In essence this is the story of four reigns—from that of Nicholas I, who came to the throne in 1825, up to the end of the Romanov dynasty in 1917. But since the reign of Nicholas I began with the Decembrist revolt (“un joli commencement du règne” is the comment generally attributed to the young emperor), a sketch of Alexander I is included, and of the ambivalent and contradictory policy pursued by him which contributed to the exasperation and despair out of which the ill-conceived, ill-planned, and ill-fated rebellion of 1825 grew. The Decembrists, for all their lack of any kind of success, became an important element in Russian history. Their attempted revolution colored Nicholas’s policy thereafter and made it, if possible, even more repressive than it might otherwise have been. Their example, or rather the mythology which grew up around their not particularly noble exploit, exercised a great influence on future revolutionaries. Above all, to one like Mr. Crankshaw who sees Russian history during the period described by him as very largely a conflict between what became known as the “intelligentsia” and the autocracy, the Decembrists (who were essentially intellectuals in uniform, rather than soldiers) form a vital part of the story.

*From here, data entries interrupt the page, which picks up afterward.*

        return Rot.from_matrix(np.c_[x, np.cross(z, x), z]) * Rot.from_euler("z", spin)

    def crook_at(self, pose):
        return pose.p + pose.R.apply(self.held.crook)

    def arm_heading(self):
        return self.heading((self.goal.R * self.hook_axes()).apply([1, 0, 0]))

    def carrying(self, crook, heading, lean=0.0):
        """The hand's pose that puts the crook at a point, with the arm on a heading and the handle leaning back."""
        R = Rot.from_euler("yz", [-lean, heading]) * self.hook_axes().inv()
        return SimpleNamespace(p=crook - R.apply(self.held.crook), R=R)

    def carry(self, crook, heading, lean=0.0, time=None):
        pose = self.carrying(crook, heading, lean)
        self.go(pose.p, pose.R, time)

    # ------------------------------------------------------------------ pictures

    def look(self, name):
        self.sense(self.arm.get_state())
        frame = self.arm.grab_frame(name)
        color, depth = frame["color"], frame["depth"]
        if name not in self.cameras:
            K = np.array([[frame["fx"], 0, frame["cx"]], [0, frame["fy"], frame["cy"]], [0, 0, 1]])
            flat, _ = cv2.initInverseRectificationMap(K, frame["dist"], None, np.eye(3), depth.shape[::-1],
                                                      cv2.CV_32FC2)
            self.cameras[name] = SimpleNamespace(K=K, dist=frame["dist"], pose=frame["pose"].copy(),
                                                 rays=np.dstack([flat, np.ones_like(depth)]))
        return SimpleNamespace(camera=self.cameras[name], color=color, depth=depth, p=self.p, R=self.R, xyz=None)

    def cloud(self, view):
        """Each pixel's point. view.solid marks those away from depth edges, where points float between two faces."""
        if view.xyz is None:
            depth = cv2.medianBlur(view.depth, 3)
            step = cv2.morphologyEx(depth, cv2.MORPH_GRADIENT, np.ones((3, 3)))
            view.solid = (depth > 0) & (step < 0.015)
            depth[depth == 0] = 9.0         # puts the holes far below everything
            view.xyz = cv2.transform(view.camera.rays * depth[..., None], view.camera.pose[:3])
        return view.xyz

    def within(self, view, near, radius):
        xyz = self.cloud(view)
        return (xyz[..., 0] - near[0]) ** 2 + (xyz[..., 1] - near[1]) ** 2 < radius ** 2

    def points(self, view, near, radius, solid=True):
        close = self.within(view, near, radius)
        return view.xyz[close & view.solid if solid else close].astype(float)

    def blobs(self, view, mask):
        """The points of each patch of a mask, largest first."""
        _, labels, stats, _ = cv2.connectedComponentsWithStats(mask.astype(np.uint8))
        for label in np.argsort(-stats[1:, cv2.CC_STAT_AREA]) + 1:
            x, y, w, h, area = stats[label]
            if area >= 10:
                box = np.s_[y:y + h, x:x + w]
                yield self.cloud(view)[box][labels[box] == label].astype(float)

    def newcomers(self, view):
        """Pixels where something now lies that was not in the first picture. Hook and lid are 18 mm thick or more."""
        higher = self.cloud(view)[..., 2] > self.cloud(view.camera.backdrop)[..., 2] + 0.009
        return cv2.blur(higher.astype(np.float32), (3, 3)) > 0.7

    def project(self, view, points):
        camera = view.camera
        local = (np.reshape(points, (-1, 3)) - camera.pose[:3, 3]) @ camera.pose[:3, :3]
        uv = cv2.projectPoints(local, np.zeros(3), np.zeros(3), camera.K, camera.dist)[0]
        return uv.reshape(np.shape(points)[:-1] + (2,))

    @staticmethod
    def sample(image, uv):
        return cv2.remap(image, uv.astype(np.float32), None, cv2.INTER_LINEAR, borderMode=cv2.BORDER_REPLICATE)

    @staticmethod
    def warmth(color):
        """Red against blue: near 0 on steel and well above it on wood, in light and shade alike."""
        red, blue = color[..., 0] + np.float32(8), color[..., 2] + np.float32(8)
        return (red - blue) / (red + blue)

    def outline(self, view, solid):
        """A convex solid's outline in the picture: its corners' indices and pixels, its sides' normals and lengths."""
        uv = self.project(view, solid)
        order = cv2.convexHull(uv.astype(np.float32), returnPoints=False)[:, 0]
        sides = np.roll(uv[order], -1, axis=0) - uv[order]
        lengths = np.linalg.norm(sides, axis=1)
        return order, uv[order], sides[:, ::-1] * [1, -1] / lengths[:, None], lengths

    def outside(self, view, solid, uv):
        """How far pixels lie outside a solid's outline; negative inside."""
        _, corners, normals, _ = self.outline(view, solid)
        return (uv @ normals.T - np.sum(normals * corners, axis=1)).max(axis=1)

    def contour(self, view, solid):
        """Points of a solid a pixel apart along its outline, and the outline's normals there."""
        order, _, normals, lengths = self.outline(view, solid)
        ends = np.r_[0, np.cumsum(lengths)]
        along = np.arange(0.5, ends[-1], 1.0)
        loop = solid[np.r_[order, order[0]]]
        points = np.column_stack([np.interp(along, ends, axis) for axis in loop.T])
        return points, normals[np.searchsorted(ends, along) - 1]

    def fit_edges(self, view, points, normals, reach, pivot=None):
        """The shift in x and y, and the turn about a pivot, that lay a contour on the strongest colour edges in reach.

Intellectuals, not “intelligentsia”—and here lies a vital difference. The young officers who attempted revolution in 1825 were, in spite of their rebellion, not yet alienated from the emperor or the system which they tried to overthrow. Most of them after their arrest spoke freely and frankly of their part in the incident, and this was not primarily due to the conditions in which they were confined during the interrogations—which Nicholas personally conducted. Kakhovsky, one of the five to be hanged, who burned with a white-heat passion for regicide and …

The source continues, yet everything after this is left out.